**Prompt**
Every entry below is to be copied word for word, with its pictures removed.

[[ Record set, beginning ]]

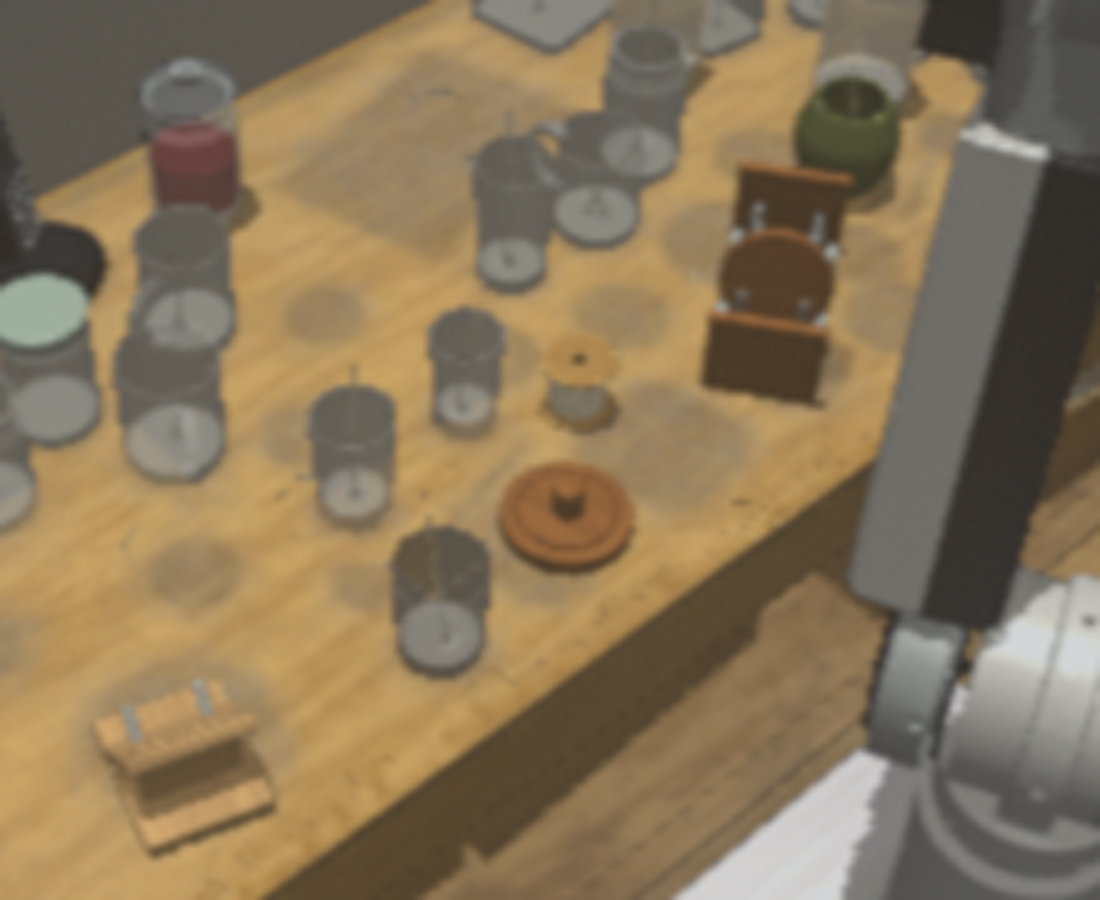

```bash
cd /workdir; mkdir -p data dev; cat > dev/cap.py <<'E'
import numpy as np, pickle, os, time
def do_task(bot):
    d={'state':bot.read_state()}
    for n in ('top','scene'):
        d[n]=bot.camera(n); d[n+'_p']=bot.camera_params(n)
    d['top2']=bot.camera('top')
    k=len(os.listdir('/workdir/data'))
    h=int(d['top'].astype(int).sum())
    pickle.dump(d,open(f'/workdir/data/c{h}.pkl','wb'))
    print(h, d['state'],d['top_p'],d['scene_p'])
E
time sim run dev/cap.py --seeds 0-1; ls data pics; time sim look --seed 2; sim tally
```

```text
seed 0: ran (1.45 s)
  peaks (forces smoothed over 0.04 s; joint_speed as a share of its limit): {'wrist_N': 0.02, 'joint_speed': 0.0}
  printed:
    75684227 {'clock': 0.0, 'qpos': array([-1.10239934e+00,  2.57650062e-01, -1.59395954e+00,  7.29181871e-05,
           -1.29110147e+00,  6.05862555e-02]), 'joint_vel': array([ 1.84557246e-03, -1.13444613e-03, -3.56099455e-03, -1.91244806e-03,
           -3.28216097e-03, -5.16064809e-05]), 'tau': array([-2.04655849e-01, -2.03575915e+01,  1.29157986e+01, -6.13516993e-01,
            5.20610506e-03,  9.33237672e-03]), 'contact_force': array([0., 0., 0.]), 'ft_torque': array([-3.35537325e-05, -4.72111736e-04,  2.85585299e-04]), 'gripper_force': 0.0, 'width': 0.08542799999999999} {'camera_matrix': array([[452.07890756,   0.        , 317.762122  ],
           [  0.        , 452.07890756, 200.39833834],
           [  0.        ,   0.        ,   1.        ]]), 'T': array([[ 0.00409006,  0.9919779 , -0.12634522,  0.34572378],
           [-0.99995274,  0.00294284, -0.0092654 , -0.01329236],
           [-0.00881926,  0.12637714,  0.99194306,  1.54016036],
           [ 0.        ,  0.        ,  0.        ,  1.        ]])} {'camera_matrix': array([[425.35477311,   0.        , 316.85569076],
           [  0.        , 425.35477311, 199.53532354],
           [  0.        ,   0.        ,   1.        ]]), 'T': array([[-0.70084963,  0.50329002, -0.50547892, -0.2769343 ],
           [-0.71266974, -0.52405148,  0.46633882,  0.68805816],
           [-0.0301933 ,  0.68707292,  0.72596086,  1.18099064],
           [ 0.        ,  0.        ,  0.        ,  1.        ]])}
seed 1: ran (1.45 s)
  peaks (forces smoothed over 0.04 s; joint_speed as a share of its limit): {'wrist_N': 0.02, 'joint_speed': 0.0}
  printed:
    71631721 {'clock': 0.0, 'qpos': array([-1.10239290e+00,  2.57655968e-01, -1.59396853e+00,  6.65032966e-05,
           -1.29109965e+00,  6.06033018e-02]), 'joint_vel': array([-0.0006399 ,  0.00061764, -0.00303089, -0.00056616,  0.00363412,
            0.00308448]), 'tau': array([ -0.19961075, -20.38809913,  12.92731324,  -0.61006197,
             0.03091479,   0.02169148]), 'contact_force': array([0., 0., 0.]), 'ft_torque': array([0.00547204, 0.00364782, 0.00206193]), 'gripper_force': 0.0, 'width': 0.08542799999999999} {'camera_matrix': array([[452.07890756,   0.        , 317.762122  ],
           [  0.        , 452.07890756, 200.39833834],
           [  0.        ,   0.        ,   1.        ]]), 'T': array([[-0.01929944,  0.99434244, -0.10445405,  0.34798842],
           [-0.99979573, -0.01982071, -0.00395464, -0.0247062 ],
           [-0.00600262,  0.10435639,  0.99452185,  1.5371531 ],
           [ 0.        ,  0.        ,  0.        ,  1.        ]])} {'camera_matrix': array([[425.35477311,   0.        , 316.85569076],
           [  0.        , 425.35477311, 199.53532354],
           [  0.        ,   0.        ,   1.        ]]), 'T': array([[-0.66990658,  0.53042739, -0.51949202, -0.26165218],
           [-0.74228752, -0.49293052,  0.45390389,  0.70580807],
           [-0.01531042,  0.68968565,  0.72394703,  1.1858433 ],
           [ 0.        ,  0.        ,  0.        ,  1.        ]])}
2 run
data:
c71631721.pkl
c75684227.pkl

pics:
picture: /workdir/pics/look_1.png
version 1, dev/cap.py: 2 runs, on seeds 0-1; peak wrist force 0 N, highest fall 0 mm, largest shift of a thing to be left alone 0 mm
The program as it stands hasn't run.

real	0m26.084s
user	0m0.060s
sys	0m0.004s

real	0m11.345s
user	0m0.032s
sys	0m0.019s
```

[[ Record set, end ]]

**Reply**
```bash
cd /workdir; mkdir -p data dev; cat > dev/cap.py <<'E'
import numpy as np, pickle, os, time
def do_task(bot):
    d={'state':bot.read_state()}
    for n in ('top','scene'):
        d[n]=bot.camera(n); d[n+'_p']=bot.camera_params(n)
    d['top2']=bot.camera('top')
    k=len(os.listdir('/workdir/data'))
    h=int(d['top'].astype(int).sum())
    pickle.dump(d,open(f'/workdir/data/c{h}.pkl','wb'))
    print(h, d['state'],d['top_p'],d['scene_p'])
E
time sim run dev/cap.py --seeds 0-1; ls data pics; time sim look --seed 2; sim tally
```

```text
seed 0: ran (1.45 s)
  peaks (forces smoothed over 0.04 s; joint_speed as a share of its limit): {'wrist_N': 0.02, 'joint_speed': 0.0}
  printed:
    75684227 {'clock': 0.0, 'qpos': array([-1.10239934e+00,  2.57650062e-01, -1.59395954e+00,  7.29181871e-05,
           -1.29110147e+00,  6.05862555e-02]), 'joint_vel': array([ 1.84557246e-03, -1.13444613e-03, -3.56099455e-03, -1.91244806e-03,
           -3.28216097e-03, -5.16064809e-05]), 'tau': array([-2.04655849e-01, -2.03575915e+01,  1.29157986e+01, -6.13516993e-01,
            5.20610506e-03,  9.33237672e-03]), 'contact_force': array([0., 0., 0.]), 'ft_torque': array([-3.35537325e-05, -4.72111736e-04,  2.85585299e-04]), 'gripper_force': 0.0, 'width': 0.08542799999999999} {'camera_matrix': array([[452.07890756,   0.        , 317.762122  ],
           [  0.        , 452.07890756, 200.39833834],
           [  0.        ,   0.        ,   1.        ]]), 'T': array([[ 0.00409006,  0.9919779 , -0.12634522,  0.34572378],
           [-0.99995274,  0.00294284, -0.0092654 , -0.01329236],
           [-0.00881926,  0.12637714,  0.99194306,  1.54016036],
           [ 0.        ,  0.        ,  0.        ,  1.        ]])} {'camera_matrix': array([[425.35477311,   0.        , 316.85569076],
           [  0.        , 425.35477311, 199.53532354],
           [  0.        ,   0.        ,   1.        ]]), 'T': array([[-0.70084963,  0.50329002, -0.50547892, -0.2769343 ],
           [-0.71266974, -0.52405148,  0.46633882,  0.68805816],
           [-0.0301933 ,  0.68707292,  0.72596086,  1.18099064],
           [ 0.        ,  0.        ,  0.        ,  1.        ]])}
seed 1: ran (1.45 s)
  peaks (forces smoothed over 0.04 s; joint_speed as a share of its limit): {'wrist_N': 0.02, 'joint_speed': 0.0}
  printed:
    71631721 {'clock': 0.0, 'qpos': array([-1.10239290e+00,  2.57655968e-01, -1.59396853e+00,  6.65032966e-05,
           -1.29109965e+00,  6.06033018e-02]), 'joint_vel': array([-0.0006399 ,  0.00061764, -0.00303089, -0.00056616,  0.00363412,
            0.00308448]), 'tau': array([ -0.19961075, -20.38809913,  12.92731324,  -0.61006197,
             0.03091479,   0.02169148]), 'contact_force': array([0., 0., 0.]), 'ft_torque': array([0.00547204, 0.00364782, 0.00206193]), 'gripper_force': 0.0, 'width': 0.08542799999999999} {'camera_matrix': array([[452.07890756,   0.        , 317.762122  ],
           [  0.        , 452.07890756, 200.39833834],
           [  0.        ,   0.        ,   1.        ]]), 'T': array([[-0.01929944,  0.99434244, -0.10445405,  0.34798842],
           [-0.99979573, -0.01982071, -0.00395464, -0.0247062 ],
           [-0.00600262,  0.10435639,  0.99452185,  1.5371531 ],
           [ 0.        ,  0.        ,  0.        ,  1.        ]])} {'camera_matrix': array([[425.35477311,   0.        , 316.85569076],
           [  0.        , 425.35477311, 199.53532354],
           [  0.        ,   0.        ,   1.        ]]), 'T': array([[-0.66990658,  0.53042739, -0.51949202, -0.26165218],
           [-0.74228752, -0.49293052,  0.45390389,  0.70580807],
           [-0.01531042,  0.68968565,  0.72394703,  1.1858433 ],
           [ 0.        ,  0.        ,  0.        ,  1.        ]])}
2 run
data:
c71631721.pkl
c75684227.pkl

pics:
picture: /workdir/pics/look_1.png
version 1, dev/cap.py: 2 runs, on seeds 0-1; peak wrist force 0 N, highest fall 0 mm, largest shift of a thing to be left alone 0 mm
The program as it stands hasn't run.

real	0m26.084s
user	0m0.060s
sys	0m0.004s

real	0m11.345s
user	0m0.032s
sys	0m0.019s
```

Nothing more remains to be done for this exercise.